Le démenti qui change la donne — sans forcément fermer la porte
C’est Bruno Blanzat, journaliste d’Ici Provence réputé pour ses informations fiables sur le club marseillais, qui a fait l’effet d’une douche froide le 14 avril : « Le Vélodrome ne s’appellera pas CMA CGM Vélodrome. L’entreprise n’est pas intéressée. » Catégorique. Inattendu. Et pourtant cohérent, à y regarder de plus près. CMA CGM mène en parallèle une offensive d’envergure sur le marché médiatique français, avec le rachat de M6 comme priorité absolue — le cabinet BDGS est d’ores et déjà mobilisé sur ce front. Dans ce contexte, assumer le coût d’un naming de stade — entre 5 et 10 millions d’euros par an selon les estimations du marché — tout en finançant une acquisition médiatique majeure représenterait une concentration de capitaux considérable, même pour un groupe au chiffre d’affaires de plus de 40 milliards de dollars. Le renoncement au naming n’est donc pas un désengagement : c’est un arbitrage stratégique.

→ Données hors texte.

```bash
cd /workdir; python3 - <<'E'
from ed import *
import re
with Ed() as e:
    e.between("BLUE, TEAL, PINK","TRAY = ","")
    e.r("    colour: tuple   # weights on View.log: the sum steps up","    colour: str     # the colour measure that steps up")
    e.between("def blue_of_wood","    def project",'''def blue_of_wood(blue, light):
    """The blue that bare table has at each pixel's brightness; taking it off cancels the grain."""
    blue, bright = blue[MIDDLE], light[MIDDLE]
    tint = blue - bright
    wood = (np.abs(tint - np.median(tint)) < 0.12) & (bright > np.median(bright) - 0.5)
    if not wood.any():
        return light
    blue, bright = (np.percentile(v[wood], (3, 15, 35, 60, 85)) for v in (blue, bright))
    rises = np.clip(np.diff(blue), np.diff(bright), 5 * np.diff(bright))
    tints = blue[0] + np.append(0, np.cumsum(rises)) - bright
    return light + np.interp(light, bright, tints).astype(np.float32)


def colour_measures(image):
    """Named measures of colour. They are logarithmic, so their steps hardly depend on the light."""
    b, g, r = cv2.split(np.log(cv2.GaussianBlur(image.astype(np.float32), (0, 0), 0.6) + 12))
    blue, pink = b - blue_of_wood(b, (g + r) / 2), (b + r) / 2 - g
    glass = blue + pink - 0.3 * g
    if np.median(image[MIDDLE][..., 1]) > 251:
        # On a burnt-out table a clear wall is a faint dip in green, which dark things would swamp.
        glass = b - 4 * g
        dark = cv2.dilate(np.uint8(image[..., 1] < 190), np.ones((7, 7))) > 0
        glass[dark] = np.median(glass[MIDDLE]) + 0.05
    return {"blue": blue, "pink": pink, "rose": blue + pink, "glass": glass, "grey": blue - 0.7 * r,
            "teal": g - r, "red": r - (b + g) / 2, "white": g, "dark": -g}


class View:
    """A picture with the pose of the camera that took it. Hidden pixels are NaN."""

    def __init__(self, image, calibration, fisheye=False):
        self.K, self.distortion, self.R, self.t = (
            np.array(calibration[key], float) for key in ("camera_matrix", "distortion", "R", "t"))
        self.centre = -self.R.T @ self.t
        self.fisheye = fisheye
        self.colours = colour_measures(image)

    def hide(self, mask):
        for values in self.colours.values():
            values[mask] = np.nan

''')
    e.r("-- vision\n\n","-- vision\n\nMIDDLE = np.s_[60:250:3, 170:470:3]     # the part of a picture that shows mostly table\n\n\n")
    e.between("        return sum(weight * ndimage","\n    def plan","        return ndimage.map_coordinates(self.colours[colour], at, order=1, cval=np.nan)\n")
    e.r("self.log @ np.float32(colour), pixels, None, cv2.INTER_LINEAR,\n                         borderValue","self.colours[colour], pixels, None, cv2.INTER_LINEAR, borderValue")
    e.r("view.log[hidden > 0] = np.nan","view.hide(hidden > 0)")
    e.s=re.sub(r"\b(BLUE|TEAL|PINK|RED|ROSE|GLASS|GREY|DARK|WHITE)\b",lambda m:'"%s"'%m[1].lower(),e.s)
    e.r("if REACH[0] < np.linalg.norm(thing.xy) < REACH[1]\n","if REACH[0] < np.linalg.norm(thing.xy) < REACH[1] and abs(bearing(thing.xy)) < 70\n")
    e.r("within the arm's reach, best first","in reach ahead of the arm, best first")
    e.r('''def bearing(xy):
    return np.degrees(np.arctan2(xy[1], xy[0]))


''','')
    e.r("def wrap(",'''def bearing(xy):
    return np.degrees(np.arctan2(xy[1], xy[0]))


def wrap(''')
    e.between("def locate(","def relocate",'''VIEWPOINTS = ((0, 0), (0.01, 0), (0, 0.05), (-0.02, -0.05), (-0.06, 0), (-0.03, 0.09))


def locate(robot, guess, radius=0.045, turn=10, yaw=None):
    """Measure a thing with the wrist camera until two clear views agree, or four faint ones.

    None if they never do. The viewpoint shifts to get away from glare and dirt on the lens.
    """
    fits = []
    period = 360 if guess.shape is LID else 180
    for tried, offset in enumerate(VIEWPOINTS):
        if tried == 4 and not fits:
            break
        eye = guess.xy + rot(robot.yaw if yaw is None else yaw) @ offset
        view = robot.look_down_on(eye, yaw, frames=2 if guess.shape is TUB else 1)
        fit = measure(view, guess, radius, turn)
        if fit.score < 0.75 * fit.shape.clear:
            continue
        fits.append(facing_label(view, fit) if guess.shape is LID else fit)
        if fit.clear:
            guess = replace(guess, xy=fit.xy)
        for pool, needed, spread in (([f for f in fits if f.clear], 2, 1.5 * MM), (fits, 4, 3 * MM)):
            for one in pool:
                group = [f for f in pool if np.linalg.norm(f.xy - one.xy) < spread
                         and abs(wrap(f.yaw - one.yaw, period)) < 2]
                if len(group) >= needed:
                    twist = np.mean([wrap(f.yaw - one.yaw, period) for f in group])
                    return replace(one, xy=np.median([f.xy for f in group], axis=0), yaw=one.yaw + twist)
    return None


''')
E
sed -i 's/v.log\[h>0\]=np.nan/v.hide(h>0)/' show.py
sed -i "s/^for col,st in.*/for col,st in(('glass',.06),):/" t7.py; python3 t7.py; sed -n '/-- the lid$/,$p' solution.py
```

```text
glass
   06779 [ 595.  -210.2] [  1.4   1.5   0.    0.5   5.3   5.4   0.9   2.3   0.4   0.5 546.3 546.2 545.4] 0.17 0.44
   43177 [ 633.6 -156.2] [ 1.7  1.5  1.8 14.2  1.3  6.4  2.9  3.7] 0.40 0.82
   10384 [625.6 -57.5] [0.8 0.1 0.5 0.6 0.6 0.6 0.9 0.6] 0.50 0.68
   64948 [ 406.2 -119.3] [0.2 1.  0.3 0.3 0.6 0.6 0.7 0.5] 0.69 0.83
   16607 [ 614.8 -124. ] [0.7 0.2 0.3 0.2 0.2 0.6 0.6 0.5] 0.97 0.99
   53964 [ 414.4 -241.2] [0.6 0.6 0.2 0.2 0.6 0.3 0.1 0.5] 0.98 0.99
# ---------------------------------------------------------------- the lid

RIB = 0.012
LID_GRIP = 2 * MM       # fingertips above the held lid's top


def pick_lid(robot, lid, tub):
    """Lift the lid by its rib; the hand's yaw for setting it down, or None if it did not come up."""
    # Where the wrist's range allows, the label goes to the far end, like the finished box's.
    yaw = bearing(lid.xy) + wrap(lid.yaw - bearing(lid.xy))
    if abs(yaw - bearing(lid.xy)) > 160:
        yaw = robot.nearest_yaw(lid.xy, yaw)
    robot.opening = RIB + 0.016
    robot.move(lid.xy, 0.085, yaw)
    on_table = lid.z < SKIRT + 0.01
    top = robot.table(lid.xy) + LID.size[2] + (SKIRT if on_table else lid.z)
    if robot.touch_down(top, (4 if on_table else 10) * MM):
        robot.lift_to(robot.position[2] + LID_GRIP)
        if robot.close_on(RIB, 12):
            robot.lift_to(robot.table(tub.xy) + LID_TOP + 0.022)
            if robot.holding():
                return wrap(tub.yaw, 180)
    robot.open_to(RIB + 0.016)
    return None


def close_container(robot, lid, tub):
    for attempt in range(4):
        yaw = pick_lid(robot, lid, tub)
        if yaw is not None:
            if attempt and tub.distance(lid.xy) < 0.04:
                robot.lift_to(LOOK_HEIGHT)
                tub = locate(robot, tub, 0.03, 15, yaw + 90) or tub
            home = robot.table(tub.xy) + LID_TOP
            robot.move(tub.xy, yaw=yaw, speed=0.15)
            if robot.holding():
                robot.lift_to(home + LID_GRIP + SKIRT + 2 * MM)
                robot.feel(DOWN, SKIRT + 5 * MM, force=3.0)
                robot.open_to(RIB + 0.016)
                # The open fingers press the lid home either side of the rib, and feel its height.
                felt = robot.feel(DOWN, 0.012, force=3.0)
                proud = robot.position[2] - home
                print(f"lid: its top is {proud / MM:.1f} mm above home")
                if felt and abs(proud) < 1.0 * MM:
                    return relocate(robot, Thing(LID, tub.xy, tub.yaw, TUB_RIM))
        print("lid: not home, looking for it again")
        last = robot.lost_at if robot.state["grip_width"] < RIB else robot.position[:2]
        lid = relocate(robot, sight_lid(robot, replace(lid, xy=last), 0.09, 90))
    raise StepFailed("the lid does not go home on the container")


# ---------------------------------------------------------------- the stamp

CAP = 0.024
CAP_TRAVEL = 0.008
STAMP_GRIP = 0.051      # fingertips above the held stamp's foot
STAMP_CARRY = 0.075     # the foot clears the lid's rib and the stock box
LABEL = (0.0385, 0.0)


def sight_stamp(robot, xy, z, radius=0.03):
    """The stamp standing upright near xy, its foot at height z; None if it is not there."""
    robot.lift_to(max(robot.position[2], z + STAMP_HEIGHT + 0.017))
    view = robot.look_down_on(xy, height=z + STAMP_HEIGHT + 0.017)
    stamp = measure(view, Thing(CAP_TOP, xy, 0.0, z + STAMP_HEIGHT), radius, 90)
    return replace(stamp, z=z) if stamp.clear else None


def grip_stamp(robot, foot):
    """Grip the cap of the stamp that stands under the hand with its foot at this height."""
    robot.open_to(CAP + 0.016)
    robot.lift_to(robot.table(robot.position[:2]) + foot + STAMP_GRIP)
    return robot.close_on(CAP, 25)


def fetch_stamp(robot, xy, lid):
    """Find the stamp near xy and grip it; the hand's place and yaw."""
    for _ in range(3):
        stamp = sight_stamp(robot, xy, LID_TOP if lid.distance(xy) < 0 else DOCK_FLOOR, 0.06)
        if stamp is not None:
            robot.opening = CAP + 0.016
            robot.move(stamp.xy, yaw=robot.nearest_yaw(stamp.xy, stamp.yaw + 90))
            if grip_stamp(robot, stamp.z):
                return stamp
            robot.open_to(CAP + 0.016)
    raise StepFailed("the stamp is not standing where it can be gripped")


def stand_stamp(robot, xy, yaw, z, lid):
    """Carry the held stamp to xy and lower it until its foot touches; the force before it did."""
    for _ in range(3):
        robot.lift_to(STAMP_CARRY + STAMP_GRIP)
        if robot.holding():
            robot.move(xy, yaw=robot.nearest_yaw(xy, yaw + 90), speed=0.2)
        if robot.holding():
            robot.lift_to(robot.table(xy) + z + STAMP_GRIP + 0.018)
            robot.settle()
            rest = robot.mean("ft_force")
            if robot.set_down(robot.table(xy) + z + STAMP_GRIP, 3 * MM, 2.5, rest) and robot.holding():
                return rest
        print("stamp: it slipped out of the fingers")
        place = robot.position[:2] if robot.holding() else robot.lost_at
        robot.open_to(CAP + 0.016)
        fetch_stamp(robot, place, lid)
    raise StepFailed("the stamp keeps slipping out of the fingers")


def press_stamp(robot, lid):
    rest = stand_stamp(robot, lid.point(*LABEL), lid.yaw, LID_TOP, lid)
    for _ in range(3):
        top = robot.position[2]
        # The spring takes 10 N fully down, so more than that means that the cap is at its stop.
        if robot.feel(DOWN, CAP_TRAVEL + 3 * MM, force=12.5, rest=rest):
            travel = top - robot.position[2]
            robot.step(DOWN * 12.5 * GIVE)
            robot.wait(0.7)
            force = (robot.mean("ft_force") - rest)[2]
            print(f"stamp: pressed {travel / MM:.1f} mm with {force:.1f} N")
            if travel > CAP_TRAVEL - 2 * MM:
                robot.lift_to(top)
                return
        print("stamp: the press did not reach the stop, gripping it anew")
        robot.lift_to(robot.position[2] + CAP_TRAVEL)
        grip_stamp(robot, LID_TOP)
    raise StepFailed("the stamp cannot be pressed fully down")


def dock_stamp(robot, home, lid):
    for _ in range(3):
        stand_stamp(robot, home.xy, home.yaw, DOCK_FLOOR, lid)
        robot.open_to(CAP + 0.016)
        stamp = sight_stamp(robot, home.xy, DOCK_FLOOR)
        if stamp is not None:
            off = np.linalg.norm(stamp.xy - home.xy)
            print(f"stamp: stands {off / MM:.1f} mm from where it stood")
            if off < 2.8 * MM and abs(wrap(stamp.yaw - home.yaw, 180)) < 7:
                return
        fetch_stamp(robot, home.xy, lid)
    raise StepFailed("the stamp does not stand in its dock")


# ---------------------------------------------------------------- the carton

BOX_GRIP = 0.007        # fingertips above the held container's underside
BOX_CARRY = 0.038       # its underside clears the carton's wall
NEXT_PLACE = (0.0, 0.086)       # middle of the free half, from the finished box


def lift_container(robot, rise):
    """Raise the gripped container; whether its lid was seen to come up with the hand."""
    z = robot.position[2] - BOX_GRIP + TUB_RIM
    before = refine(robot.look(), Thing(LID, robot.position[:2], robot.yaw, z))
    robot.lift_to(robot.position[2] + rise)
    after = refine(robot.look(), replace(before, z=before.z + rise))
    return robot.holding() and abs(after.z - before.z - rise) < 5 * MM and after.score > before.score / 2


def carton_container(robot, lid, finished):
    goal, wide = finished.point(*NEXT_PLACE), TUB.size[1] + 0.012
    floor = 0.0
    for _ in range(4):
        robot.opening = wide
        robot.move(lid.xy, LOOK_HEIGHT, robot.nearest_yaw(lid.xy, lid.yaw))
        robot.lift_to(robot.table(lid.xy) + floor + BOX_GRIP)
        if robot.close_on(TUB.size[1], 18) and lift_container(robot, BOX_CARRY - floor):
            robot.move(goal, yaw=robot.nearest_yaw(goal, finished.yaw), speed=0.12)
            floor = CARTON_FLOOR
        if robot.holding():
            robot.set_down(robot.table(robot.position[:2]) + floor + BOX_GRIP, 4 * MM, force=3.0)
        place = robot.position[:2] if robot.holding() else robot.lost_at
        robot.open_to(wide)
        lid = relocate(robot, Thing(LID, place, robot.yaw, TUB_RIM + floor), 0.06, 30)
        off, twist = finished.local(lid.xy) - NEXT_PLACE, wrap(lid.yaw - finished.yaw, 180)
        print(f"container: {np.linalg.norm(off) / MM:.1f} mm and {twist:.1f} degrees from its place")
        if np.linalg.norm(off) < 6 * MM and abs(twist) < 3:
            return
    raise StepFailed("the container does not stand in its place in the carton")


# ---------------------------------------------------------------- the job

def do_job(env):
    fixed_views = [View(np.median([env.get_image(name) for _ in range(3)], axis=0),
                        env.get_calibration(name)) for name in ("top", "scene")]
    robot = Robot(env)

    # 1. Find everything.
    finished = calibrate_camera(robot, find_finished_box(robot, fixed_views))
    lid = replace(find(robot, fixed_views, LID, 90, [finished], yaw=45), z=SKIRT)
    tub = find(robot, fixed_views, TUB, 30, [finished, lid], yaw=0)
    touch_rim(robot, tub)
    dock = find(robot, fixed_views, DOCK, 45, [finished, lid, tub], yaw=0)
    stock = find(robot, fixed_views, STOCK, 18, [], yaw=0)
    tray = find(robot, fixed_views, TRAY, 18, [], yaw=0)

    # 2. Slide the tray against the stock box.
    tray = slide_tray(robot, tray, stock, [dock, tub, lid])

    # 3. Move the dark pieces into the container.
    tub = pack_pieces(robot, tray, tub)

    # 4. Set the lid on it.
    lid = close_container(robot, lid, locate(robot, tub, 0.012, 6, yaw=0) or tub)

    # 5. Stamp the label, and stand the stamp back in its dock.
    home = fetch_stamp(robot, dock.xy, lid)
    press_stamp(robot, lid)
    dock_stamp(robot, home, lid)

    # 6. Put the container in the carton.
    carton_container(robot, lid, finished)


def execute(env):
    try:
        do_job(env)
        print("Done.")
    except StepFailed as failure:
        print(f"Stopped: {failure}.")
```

Ce revirement inattendu refroidit mécaniquement les spéculations sur un rachat imminent, mais il serait prématuré d’y lire une rupture. L’analyse exclusive que permet ce croisement de sources dessine en réalité une trajectoire plus subtile : CMA CGM consolide d’abord sa position de sponsor incontournable — dont le contrat court jusqu’en 2028 — avant d’envisager, le moment venu, une entrée au capital dans des conditions optimales. Une logique de patiente montée en puissance, à l’image du style Saadé, qui préfère construire dans la durée plutôt que de s’exposer médiatiquement sur un dossier aussi sensible que l’OM. Pour McCourt, l’équation reste ouverte : trouver un partenaire financier solide sans céder le contrôle. Pour Marseille, l’espoir d’un nouveau souffle capitalistique existe bel et bien — mais il faudra sans doute attendre l’été 2026, et la clarification du dossier M6, pour en connaître le vrai visage.